Oh, para o cheiro alegre da água,
o cheiro desafiador de uma rocha!
PÓS-ESCRITO
Recentemente, encontrei uma espécie de corolário deste caso — um homem talentoso que
sofreu uma lesão na
cabeça, danificando gravemente seus tratos olfativos (estes são muito vulneráveis em seu
longo trajeto pela fossa
anterior) e, em conseqüência, perdendo por completo o sentido do olfato.
Ele se espantou e ficou aflito com os efeitos dessa perda: ”Sentido do olfato?”, diz ele. ”Eu não
lhe dava a
menor importância. Normalmente ninguém dá. Mas quando o perdi — foi como ficar cego de
repente. A vida
perdeu boa parte do sabor — ninguém percebe o quanto o ’sabor’ vem do cheiro. Nós
cheiramos as pessoas,
cheiramos os livros, cheiramos a cidade, cheiramos a primavera — talvez não
conscientemente, mas como um
rico pano de fundo para tudo o mais. Todo o meu mundo de repente ficou radicalmente mais
pobre [...]”
Havia uma sensação aguda de perda, um imenso anseio, uma verdadeira osmalgia: o desejo de
lembrar o
mundo dos cheiros ao qual ele não prestara atenção conscientemente, mas que, ele agora
sentia, formara o
verdadeiro alicerce da vida. E então, alguns meses depois, para seu espanto e alegria, o café da
manhã que ele
tanto apreciava e que se tinha tornado ”insípido” começou a readquirir seu sabor. Hesitante,
ele experimentou o
cachimbo, intocado havia meses, e ali também percebeu sinais do rico aroma que ele adorava.
Todo animado—os neurologistas não haviam dado esperanças de recuperação — ele voltou ao
médico.
Porém, depois de examiná-lo minuciosamente, empregando a técnica do ”duplo cego”, o
médico declarou: ”Não,
infelizmente não há nenhum sinal de recuperação. Você ainda tem uma total anosmia.

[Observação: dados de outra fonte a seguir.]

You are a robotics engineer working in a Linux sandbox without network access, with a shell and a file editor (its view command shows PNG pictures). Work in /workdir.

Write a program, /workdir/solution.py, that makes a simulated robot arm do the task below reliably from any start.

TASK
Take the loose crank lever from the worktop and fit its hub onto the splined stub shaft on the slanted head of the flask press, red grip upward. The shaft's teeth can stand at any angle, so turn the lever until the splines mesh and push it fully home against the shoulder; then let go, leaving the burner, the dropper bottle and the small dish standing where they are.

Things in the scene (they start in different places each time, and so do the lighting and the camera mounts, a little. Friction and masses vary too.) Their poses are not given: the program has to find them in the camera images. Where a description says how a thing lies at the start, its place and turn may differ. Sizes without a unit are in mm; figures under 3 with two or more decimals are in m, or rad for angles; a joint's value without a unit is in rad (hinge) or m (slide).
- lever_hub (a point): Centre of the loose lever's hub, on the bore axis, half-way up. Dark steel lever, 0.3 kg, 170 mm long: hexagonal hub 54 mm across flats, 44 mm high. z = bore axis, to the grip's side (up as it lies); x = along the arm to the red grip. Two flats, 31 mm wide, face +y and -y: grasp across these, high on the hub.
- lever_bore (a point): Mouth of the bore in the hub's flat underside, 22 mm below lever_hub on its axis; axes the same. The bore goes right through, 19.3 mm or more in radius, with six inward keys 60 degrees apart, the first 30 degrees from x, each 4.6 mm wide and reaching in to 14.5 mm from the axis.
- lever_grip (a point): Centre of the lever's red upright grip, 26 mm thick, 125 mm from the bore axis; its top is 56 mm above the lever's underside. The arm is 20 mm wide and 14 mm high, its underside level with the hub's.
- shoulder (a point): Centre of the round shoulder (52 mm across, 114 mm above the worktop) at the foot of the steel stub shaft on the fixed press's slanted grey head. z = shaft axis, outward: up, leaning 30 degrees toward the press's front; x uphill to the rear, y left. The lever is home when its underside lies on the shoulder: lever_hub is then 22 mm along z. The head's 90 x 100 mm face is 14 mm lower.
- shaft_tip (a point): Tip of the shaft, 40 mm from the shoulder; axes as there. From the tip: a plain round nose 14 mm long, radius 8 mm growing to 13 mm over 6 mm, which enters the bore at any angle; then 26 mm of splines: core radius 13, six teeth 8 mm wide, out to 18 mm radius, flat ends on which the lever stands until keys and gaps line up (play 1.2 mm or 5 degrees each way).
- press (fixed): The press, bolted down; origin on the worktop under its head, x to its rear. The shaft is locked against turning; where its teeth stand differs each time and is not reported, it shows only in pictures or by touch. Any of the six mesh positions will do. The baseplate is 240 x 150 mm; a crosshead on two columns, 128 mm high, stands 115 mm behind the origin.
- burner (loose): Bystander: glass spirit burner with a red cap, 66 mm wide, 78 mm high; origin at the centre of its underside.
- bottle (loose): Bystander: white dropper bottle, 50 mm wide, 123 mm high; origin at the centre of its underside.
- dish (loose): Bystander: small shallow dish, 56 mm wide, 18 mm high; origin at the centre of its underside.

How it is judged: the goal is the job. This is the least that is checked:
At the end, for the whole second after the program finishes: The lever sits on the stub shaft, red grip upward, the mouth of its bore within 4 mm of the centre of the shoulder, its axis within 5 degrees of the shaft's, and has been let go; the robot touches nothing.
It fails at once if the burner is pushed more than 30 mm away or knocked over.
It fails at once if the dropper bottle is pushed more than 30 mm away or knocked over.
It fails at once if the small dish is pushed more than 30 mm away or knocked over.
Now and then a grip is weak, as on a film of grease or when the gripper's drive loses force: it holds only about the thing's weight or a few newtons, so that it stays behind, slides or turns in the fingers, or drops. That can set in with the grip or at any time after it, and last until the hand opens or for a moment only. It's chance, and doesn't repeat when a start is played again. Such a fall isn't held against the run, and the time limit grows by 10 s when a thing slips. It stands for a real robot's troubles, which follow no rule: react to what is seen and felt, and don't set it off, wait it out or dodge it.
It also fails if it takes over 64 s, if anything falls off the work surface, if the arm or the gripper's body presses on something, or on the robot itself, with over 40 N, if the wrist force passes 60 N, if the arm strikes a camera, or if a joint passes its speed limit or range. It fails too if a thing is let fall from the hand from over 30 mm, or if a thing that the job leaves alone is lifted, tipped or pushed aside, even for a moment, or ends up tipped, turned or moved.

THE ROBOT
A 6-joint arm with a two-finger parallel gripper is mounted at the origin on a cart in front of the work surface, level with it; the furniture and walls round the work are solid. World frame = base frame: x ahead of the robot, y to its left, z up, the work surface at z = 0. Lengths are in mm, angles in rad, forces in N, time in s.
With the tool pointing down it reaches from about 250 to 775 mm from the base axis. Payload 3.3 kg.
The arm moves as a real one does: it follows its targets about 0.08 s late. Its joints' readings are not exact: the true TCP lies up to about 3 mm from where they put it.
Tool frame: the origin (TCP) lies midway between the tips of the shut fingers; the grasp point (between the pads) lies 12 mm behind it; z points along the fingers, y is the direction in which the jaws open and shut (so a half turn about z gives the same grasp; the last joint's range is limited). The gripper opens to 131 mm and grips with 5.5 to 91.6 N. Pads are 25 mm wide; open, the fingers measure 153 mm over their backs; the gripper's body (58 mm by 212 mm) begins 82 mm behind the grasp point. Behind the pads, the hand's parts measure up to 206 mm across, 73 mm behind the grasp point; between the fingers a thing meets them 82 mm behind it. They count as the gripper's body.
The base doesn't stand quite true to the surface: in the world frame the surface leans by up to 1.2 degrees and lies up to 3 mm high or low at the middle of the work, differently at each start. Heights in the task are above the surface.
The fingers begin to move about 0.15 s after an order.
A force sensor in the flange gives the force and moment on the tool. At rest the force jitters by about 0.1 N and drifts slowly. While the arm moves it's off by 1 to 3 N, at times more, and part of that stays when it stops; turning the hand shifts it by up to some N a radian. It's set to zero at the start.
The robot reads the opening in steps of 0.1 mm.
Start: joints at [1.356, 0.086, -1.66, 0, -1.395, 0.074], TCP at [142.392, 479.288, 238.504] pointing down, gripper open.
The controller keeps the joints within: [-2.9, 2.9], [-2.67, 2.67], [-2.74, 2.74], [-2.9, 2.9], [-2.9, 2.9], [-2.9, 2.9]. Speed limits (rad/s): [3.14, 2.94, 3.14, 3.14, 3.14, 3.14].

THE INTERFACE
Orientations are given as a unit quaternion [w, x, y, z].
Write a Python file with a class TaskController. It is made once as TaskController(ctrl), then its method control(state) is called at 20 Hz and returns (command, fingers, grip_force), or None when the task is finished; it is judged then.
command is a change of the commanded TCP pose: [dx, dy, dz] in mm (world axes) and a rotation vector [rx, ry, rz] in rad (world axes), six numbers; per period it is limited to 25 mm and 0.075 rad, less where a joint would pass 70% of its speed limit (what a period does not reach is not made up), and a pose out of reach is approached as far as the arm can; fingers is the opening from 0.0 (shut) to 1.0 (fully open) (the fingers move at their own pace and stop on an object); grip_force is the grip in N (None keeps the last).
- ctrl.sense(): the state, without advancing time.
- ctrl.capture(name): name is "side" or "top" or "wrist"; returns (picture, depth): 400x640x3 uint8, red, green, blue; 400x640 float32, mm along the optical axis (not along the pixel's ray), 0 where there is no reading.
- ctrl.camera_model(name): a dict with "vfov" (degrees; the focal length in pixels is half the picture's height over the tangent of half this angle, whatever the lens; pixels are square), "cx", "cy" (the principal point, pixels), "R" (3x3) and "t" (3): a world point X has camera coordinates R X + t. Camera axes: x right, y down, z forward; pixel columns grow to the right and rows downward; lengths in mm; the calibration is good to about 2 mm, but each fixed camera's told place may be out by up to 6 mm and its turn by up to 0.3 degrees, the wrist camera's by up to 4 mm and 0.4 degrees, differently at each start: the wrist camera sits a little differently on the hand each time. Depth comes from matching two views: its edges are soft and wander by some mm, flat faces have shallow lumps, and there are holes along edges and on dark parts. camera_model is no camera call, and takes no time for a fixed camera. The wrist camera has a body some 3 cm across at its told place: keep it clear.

Mas é
curioso que agora
’sinta o cheiro’ do cachimbo e do café...”.
O que parece estar acontecendo — e é importante que apenas os tratos olfativos, e não o
córtex, tenham sido
danificados — é o desenvolvimento de uma imagem mental olfativa muito acentuada,
poderíamos dizer quase
uma alucinose controlada, de modo que ao beber café e acender o cachimbo — situações que
antes eram
normalmente repletas de associações com aromas — ele agora consegue evocar ou evocar
novamente esses
aromas, inconscientemente e com tal intensidade que ele a princípio pensou que fossem
”reais”.
Essa capacidade — em parte consciente, em parte inconsciente — intensificou-se e
disseminou-se. Hoje em
dia, por exemplo, ele fareja e ”sente o cheiro” da primavera. Ou pelo menos traz à tona uma
lembrança ou
quadro dos aromas, tão intenso que ele quase consegue enganar a si mesmo, e enganar os
outros, fazendo crer
que realmente está sentindo o cheiro.
Sabemos que essa compensação ocorre com freqüência nos cegos e nos surdos. Lembremos o
surdo
Beethoven e o cegt> Prescott. Mas ignoro se isso é comum com a anosmia.